ルタ・ブクテ

ルタ・ブクテはリトアニアのヴィリニュス芸術アカデミーとオランダのヘリット・リートフェルト・アカデミーを卒業し、2015年にオランダ名門のライクス・アカデミーでレジデンシーに参加しました。インスタレーション、彫刻、ダンス、ビデオなど様々な分野で活動し、特にパフォーマンスアートに力を注いできました。
ブクテ氏が手がけている各オブジェには役割があり、組み合わせるとインスタレーション作品になります。オブジェが踊っているように絶妙の距離感を保ち、展示空間を埋め尽くします。オブジェの一つずつはユニークで注目浴びるように見えますが、作品のアイデンティティは明確していなくて、素材、重量、ボリュームや質感でしか枠に入りません。
ブクテ氏は自分の作品の解釈を求めているからかもしれないですが、すでに作品と素材の意味を探っています。素材の源を探ると表現する工程が作品に現れ、その素材の意味が明確であるような明確でないような、見る人がゲームに引き込まれるようになります。石膏や陶磁器などの重い素材を頻繁に利用している代わりに、彼女の作品が非常に軽く感じます。置かれる場所によって作品の見た目が変わり、他の素材が入り込むような、そして素材が出て行くようなイメージが湧く作品が多く、インスタレーションには始まりと終わりがありません。

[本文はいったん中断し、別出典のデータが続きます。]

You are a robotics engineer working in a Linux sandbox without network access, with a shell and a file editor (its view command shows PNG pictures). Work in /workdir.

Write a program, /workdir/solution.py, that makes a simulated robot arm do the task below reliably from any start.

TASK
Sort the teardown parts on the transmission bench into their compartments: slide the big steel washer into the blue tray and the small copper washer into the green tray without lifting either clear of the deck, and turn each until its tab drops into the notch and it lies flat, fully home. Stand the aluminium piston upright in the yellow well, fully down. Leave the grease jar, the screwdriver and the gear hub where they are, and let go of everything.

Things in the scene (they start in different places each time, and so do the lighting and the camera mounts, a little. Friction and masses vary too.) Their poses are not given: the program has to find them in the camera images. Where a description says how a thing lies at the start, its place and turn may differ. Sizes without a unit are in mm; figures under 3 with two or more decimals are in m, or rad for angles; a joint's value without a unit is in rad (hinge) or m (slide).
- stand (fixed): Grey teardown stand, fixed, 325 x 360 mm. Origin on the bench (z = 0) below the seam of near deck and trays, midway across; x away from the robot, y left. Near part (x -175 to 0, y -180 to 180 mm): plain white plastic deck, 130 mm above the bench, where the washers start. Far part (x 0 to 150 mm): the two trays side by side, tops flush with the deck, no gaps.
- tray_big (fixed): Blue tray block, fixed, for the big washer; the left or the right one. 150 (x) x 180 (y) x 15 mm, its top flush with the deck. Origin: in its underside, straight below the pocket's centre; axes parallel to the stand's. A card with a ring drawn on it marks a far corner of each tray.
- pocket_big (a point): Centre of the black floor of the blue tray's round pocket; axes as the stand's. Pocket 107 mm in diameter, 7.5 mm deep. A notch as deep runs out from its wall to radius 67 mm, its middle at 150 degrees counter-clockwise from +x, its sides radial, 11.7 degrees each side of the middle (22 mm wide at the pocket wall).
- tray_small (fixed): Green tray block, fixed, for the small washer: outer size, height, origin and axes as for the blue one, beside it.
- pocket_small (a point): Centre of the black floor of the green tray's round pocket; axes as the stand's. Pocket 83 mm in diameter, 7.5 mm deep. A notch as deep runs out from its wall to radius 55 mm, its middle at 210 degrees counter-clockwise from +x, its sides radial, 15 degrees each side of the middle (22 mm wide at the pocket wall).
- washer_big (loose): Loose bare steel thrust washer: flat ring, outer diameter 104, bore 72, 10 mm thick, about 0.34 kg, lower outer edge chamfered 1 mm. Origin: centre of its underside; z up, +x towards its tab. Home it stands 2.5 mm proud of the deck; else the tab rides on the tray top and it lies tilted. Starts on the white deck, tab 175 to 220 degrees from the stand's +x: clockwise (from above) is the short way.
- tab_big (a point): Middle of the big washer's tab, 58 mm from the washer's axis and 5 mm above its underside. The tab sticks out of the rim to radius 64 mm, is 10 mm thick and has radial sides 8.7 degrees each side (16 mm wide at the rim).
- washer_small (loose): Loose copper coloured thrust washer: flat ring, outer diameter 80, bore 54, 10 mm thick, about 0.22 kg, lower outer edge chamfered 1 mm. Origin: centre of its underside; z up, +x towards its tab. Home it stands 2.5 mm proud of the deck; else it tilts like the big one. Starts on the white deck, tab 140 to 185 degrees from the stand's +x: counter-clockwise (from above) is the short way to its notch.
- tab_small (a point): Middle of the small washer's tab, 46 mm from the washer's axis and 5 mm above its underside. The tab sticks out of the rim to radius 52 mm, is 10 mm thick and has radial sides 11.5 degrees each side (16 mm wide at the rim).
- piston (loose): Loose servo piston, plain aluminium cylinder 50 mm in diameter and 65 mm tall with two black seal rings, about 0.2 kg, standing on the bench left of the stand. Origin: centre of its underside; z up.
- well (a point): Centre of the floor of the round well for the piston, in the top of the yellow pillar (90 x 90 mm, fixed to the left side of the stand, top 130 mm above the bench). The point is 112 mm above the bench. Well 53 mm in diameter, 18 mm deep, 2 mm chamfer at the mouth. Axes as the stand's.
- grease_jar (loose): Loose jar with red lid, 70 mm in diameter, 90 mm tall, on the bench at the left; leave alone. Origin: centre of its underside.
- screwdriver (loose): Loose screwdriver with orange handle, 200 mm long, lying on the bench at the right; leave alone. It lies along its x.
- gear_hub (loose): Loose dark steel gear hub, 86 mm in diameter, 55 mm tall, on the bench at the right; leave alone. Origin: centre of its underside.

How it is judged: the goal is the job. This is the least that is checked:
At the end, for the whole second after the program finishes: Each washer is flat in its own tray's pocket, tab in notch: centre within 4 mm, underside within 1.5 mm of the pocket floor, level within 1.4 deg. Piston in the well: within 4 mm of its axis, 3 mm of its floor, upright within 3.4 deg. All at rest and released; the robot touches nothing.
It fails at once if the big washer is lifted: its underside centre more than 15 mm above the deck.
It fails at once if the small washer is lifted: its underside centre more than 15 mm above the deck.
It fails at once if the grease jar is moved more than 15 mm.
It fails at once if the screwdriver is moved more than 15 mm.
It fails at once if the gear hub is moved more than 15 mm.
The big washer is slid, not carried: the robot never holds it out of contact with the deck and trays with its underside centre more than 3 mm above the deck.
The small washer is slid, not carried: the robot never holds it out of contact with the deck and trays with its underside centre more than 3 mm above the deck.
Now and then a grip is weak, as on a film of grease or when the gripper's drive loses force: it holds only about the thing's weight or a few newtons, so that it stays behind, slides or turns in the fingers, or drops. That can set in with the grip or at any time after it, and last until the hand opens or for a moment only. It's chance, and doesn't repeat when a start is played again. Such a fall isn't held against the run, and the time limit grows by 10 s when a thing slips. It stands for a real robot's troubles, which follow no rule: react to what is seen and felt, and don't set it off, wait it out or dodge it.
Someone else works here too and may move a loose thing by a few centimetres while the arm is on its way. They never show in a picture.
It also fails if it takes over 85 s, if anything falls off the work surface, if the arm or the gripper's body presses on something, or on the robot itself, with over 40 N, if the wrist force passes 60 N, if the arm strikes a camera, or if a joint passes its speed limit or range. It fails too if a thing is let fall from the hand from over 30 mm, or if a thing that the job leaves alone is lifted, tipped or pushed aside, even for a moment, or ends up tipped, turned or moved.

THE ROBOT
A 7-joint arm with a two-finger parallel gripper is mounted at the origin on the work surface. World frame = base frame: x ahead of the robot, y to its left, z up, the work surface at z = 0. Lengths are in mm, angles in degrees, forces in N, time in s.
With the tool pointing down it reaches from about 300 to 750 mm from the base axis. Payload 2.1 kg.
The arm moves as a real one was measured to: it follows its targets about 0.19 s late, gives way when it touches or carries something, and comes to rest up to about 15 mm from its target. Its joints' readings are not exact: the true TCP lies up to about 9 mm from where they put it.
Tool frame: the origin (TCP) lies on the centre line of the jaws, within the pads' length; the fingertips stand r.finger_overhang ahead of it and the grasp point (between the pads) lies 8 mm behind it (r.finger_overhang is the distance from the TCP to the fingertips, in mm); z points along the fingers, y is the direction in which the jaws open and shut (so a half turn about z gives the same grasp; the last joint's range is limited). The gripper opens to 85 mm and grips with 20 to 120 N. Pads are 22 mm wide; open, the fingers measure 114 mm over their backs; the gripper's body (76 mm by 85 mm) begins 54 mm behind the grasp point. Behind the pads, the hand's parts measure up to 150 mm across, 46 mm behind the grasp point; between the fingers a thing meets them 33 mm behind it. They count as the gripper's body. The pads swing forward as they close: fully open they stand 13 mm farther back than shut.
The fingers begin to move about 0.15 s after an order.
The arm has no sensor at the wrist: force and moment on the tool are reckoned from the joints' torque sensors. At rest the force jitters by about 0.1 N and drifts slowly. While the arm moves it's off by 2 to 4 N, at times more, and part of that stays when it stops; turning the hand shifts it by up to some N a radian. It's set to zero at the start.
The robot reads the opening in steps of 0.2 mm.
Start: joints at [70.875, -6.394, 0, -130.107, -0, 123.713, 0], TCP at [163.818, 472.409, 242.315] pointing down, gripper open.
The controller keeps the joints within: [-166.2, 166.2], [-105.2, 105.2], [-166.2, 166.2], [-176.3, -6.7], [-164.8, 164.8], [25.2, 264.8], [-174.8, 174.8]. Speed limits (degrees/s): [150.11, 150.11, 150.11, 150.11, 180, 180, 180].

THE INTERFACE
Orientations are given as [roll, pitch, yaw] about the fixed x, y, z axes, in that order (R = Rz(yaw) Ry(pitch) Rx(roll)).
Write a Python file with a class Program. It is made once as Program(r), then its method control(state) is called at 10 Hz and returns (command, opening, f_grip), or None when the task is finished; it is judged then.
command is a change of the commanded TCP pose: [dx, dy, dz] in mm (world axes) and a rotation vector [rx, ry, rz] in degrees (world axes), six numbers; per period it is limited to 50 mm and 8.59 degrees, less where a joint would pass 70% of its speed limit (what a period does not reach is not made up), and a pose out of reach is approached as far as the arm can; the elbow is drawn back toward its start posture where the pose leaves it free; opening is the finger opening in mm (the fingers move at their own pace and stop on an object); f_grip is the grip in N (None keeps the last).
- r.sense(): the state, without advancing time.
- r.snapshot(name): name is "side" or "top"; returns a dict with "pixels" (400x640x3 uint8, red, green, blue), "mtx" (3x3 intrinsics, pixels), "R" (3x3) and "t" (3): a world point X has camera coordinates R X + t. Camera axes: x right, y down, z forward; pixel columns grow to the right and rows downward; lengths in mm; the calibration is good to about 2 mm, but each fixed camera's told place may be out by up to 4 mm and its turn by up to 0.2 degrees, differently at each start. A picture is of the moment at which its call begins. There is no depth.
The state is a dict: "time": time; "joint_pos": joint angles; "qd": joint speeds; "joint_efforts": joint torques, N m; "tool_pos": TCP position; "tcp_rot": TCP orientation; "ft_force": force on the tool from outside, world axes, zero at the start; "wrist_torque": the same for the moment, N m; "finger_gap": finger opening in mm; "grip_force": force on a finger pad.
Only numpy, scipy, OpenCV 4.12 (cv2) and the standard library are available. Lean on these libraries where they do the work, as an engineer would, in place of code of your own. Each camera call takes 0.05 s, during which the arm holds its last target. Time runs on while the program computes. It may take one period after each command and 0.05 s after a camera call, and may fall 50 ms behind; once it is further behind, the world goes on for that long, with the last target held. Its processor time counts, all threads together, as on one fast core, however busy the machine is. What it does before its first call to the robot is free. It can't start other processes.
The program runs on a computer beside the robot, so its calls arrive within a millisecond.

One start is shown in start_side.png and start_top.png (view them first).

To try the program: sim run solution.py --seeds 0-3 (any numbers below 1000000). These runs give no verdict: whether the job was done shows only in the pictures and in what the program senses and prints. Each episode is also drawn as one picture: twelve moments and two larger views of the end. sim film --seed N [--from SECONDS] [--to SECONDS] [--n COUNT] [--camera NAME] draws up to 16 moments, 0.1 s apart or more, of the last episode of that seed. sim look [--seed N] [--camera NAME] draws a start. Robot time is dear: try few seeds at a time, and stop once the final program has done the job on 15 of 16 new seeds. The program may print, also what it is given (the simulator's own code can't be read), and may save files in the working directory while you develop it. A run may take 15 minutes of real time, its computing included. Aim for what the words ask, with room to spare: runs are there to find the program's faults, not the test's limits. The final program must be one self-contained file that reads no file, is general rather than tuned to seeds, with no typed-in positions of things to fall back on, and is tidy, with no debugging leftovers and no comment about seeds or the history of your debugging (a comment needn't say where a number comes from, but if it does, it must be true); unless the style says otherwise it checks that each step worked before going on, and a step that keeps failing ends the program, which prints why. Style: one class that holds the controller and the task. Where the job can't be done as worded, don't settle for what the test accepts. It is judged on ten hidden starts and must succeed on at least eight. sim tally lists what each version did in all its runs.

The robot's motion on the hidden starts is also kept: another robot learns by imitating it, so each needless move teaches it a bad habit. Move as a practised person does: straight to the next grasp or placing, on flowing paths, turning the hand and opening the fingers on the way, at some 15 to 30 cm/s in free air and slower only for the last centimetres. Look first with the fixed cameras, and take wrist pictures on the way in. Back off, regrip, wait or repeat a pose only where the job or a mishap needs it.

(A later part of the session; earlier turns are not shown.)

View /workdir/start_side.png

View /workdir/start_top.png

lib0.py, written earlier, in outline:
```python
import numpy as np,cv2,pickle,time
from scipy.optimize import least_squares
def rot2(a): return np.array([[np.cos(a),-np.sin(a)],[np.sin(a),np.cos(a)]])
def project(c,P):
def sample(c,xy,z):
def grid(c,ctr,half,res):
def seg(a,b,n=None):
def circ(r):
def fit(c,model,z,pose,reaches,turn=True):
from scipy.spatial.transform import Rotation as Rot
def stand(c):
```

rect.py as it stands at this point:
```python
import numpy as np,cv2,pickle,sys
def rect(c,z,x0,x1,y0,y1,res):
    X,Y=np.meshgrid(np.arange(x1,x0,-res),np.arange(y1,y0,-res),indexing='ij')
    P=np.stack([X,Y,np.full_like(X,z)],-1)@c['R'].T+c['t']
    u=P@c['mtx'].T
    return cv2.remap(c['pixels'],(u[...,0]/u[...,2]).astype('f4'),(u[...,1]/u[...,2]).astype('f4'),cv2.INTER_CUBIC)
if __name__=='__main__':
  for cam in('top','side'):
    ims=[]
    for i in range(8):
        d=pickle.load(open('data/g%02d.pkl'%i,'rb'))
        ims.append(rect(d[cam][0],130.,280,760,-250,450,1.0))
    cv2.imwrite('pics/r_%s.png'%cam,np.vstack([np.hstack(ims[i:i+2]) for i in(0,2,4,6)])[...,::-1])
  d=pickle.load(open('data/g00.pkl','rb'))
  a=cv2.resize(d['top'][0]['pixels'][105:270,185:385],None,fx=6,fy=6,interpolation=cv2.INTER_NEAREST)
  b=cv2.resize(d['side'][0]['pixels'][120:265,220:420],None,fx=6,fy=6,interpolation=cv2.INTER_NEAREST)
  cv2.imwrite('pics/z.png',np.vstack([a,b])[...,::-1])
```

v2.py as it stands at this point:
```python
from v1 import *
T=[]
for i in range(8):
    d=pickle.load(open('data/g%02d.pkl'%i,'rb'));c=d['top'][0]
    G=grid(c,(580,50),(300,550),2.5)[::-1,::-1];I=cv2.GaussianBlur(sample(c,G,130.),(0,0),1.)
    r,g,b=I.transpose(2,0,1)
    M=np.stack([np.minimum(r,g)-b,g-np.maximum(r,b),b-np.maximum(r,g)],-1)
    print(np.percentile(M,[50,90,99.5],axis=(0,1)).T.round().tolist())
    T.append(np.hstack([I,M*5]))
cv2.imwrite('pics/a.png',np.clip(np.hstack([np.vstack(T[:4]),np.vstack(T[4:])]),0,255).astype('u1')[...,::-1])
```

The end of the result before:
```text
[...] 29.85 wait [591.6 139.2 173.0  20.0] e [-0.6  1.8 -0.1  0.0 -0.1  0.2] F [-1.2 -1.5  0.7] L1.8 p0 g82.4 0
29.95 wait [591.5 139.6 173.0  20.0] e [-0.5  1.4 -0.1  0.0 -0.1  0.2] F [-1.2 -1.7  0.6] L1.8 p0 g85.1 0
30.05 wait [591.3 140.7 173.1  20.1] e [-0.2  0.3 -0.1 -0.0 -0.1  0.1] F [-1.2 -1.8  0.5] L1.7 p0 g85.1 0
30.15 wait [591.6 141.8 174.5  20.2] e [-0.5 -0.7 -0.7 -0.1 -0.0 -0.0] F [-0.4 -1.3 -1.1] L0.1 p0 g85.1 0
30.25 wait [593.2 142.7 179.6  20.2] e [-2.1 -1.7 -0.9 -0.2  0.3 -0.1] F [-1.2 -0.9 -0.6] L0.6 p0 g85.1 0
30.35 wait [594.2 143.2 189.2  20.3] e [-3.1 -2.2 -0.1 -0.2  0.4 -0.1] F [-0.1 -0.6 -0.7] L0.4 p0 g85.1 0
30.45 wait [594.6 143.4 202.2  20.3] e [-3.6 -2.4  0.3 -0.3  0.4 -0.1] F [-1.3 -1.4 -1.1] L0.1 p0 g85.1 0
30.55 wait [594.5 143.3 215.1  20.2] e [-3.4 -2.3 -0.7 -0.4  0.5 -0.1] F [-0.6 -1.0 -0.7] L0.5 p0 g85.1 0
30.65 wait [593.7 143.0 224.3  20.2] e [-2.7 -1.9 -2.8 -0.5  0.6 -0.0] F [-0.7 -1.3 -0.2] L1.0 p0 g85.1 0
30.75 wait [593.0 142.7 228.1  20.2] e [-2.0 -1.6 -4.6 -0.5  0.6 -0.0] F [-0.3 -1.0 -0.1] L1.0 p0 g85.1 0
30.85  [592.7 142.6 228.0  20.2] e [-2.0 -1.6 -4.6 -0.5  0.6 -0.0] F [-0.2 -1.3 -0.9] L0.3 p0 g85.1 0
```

それがブクテの作品の最強な特徴です。

Project in Arita

  • Title : Bow Clap Bow
  • Period of Residency : June - August
  • Sponsor : Mondriaan Fund

本作品 Bow Clap Bow ( 一礼 一拍 一礼)は、日本の十二単から着想を得て、陶板を制作しました。日本の伝統色、形、柄を着物や日本のテキスタイルをリサーチし表現しています。陶板は、型に液体にした粘土を流しこむ泥しょう鋳込みの方法でマーブルの模様を出しています。

”型” に流しこむ際、型という枠の制限のある環境で泥しょうが作家のコントロールの効かない域で模様が作られる状態についても表しています。模様がどこまで意識、無意識的に作られいるのか。意識と無意識の境界線に着目しています。旧有田窯業大学の茶道教室の生徒の協力により振り付け、パフォーマンスを行い映像も制作しました。完成品はヨーロッパ各地のギャラリーでパフォーマンスとともに展示されアートフェアで展示されています。